- DVD cover
- Directed by: Bryan Michael Stoller
- Written by: Bryan Michael Stoller
- Produced by: Eric Abrahamson Bryan Michael Stoller
- Starring: Yasmine Bleeth Dean Winters Emily Mae Young James Earl Jones Casey Kasem
- Cinematography: Bruce Alan Greene
- Edited by: Stephen Adrianson
- Music by: Greg Edmonson
- Release dates: May 16, 1999 (Canada); 2000 (US);
- Running time: 91 minutes
- Country: Canada
- Language: English

= Undercover Angel (film) =

Undercover Angel, also known as Un vrai petit ange (French title in Canada), is a 1999 romantic comedy film written and directed by Bryan Michael Stoller and starring Yasmine Bleeth and Dean Winters.

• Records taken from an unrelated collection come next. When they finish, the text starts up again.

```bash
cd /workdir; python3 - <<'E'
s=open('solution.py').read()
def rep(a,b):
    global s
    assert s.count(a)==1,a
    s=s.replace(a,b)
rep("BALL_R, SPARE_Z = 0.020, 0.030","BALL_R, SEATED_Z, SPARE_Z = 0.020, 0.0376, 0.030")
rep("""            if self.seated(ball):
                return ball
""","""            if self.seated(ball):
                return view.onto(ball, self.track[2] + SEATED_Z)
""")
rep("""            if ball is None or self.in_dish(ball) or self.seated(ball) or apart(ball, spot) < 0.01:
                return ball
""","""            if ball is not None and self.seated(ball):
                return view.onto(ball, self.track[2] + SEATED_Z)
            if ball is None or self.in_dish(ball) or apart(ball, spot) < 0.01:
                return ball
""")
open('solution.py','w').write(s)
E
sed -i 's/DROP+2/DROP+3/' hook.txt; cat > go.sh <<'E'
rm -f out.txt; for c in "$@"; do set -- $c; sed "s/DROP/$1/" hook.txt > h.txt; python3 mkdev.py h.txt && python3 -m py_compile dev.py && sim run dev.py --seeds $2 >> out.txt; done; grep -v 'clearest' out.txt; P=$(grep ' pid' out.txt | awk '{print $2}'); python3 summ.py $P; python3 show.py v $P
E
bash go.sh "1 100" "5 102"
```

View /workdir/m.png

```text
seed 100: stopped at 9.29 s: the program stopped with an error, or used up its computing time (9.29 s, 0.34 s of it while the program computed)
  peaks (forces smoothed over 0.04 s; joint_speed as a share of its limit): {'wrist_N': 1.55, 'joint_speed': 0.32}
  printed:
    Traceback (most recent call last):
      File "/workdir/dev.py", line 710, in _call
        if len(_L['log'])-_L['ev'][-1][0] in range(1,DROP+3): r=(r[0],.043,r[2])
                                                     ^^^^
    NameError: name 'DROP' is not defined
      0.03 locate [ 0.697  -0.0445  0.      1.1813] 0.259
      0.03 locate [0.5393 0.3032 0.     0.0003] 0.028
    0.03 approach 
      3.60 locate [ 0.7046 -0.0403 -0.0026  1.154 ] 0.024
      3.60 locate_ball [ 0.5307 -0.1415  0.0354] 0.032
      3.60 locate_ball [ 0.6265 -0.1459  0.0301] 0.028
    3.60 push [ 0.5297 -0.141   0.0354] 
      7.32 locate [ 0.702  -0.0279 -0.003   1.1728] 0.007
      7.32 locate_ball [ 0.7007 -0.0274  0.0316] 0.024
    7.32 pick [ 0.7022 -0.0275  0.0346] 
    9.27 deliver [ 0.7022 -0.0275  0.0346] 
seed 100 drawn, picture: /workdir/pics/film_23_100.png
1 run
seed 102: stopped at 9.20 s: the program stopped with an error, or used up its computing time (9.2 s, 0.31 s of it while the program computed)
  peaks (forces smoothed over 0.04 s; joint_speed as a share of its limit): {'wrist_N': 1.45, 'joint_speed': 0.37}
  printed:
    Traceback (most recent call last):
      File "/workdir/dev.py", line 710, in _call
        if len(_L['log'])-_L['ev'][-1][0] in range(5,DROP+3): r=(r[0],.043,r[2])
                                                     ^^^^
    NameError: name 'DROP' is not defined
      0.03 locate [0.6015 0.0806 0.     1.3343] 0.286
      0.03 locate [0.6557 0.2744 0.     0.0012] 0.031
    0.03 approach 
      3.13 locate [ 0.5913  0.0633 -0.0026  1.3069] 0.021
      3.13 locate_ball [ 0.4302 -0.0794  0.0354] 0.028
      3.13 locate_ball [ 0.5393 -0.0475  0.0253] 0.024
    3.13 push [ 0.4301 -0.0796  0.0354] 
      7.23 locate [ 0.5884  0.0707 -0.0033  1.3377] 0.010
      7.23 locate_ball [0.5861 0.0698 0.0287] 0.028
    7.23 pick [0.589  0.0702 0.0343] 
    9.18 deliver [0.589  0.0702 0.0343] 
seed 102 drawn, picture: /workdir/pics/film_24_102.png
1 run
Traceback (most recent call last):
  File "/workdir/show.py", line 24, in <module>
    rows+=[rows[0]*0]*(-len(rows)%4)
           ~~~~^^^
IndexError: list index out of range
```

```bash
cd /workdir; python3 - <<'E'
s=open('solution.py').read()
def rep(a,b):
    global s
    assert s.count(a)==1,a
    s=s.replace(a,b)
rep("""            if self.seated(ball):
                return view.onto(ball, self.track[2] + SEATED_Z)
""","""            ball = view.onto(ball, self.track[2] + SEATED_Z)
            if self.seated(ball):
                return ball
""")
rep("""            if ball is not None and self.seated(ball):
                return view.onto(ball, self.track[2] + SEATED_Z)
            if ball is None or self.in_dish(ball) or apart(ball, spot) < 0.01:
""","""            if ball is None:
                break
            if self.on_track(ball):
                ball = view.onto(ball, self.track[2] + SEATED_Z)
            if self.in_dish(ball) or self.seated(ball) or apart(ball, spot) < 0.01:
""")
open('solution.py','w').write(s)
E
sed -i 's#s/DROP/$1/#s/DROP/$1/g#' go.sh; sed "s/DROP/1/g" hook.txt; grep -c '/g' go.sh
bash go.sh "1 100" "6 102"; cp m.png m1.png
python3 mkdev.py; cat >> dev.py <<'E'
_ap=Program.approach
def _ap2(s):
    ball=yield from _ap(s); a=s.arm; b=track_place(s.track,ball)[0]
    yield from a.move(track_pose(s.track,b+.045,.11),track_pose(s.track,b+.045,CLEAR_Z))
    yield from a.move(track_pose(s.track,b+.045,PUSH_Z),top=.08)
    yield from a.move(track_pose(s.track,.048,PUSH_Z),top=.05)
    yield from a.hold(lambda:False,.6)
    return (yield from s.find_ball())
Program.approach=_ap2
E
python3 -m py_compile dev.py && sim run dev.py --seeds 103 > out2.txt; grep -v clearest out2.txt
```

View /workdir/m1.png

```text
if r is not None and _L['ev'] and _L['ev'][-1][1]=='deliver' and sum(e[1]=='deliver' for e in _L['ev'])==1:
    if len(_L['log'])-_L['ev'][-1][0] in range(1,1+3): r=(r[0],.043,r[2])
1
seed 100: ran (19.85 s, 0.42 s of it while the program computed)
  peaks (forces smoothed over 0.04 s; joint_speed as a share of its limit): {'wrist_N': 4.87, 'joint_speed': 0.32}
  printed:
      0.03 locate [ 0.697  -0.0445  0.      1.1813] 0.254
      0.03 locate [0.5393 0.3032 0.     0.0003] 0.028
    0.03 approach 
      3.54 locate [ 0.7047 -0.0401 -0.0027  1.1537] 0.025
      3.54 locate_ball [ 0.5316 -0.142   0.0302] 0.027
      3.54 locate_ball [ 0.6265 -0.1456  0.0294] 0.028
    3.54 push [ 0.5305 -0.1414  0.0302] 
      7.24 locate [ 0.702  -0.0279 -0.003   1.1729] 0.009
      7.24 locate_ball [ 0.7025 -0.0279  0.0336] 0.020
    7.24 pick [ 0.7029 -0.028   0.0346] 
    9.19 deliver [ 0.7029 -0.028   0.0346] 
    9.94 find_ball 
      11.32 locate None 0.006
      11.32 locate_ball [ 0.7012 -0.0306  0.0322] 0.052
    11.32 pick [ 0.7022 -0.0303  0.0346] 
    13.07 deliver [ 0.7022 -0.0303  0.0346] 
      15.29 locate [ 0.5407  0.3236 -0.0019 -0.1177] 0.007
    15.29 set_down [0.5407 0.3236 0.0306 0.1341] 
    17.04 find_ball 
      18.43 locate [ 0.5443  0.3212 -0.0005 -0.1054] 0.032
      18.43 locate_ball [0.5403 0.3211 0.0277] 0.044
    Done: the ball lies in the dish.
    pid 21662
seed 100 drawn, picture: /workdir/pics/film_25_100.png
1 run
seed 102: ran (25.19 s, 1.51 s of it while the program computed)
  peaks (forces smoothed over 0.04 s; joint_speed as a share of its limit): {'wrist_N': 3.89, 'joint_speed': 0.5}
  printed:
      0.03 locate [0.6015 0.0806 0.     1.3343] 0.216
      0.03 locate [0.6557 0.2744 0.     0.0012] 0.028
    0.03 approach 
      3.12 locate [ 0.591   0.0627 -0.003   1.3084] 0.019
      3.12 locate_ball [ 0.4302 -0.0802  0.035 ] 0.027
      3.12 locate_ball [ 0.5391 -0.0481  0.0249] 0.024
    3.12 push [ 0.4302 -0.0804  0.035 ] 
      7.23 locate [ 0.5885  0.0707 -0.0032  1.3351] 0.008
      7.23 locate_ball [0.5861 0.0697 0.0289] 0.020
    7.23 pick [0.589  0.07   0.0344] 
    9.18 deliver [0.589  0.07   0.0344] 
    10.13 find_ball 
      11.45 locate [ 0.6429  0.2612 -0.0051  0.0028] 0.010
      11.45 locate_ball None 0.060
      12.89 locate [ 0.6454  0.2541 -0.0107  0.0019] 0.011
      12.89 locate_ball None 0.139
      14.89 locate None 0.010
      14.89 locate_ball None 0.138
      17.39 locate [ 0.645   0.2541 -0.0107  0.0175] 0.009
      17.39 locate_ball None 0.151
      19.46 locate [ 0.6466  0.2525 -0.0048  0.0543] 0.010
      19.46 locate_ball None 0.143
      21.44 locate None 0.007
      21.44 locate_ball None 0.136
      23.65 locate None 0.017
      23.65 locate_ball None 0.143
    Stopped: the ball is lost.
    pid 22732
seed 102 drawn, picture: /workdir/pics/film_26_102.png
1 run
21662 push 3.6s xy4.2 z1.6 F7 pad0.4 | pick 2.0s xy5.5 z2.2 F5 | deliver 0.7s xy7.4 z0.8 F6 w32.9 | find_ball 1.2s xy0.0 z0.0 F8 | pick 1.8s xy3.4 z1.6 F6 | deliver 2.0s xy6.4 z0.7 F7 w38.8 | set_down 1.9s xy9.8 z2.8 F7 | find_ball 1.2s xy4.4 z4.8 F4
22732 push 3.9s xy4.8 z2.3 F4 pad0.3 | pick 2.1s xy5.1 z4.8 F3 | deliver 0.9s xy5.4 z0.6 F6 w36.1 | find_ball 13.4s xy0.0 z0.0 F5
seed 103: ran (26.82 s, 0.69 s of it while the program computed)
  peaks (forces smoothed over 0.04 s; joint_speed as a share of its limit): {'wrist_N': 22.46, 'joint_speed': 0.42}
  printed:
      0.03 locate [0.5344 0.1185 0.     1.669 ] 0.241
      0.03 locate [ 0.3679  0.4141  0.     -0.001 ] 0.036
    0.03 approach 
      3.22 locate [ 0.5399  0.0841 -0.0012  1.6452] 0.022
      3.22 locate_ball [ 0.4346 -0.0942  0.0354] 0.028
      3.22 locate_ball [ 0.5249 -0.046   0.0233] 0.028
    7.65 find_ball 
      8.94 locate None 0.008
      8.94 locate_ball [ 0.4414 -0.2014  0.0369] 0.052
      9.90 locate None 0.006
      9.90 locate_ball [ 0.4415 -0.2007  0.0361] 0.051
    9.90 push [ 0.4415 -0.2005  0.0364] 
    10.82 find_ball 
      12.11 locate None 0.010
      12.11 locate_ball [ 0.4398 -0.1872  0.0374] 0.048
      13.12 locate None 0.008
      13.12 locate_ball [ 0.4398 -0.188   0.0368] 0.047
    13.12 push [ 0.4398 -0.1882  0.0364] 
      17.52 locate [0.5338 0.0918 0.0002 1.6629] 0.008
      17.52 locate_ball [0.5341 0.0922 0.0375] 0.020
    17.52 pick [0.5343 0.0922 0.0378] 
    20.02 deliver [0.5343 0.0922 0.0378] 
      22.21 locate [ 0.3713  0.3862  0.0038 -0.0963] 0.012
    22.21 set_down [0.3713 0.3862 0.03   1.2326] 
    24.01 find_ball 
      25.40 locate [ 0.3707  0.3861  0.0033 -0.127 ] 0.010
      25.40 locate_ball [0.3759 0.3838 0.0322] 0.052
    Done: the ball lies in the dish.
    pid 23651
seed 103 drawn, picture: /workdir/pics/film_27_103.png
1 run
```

It was released on DVD in the 10 Movie Kid's Pack Volume 3 by Echo Bridge Home Entertainment in 2011.

==Plot==
The story begins with a mystery-suspense script that is being written by a man, Harrison, who is a struggling freelance author of up-and-coming pulp novels. During the middle of Harrison’s day that was going uneasy for him, he becomes the unwilling babysitter of a charming, charismatic, and precocious little six-year-old girl, Jenny, when her mother, Melissa (Lorraine Ansell), one of Harrison's former lovers whom he hasn't seen for several years, asks him to babysit because she needs to be out of town for several weeks.

Harrison is originally unenthusiastic about the arrangement, but soon he develops a tenderness for Jenny after spending time to get to know her. Little Jenny decides to play matchmaker for Harrison and Holly, a beautiful woman he admires who frequently visits the same coffee shop as Harrison and Jenny.

Harrison tells stories for Jenny about Mr. Dodo—her favorite stuffed animal. Jenny secretly records them and gets Holly to transcribe the books, and they submit them to his publisher. Harrison accidentally discovers that he is Jenny's father after he views Jenny's birth certificate. Jenny's mother returns early and takes her away. Harrison tries to find a job in order to have financial stability and be eligible for custody of Jenny. Harrison tries to get custody of Jenny instead of her uncaring mother. The publisher contacts and contracts him for the Mr. Dodo series, which becomes a publishing success. Despite this, the judge grants custody to Melissa. After the hearing, Melissa and Jenny had an argument in which Jenny is slapped, causing her to cry and run to her room. However, Melissa later realizes that she was wrong and returns Jenny to Harrison. The scene ends with Jenny, Holly and Harrison at the bookstore signing autographs to the kids.

During the 'end credits', Mr. Dodo waves to the audience.

==Production==

- Most of the film was shot on location in Ottawa, Ontario, Canada in July and August 1998. Some of the locations were the Canal Ritz Restaurant, Thunderbird Mini-golf and Go-Karts, The Supreme Court of Canada, and the Chapters location at the Pinecrest Shopping Centre. The scenes featuring Casey Kasem were filmed in a studio at CTV Ottawa.
- A scene was scheduled to be filmed with Jim Varney but was cancelled due to Yasmine Bleeth's agent refusing to allow her to be in a movie with him. Ultimately his part was played by a local actor in Ottawa as head of the go-kart track.
- Jay Leno was in talks to play the talk show host, but Casey Kasem ended up filling the role.
- The Ottawa Citizen had an ad to find extras for the film. Anyone interested was asked to write a short letter and fax it in. From those, extras were chosen for filming throughout the film.
- Glen Kulka, former football player and wrestler, moonlighted as security on the set.
- A film premiere was held at the Coliseum Theatres on Carling Avenue the year after filming. Bryan Michael Stoller and Emily Mae Young were in attendance.

== Reception ==
The Canadian website Media Film assessed the film as follows: "TV film recycling worn-out recipes without much effort. Routine direction. Average acting." while El País described it as "A typical sentimental exercise targeting the usual audience." A review at Dove.org stated: "This movie is a charming story of love and romance, along with the bond that grows between a father and a daughter. In today’s world there are many children that don’t find the closeness to one parent or the other."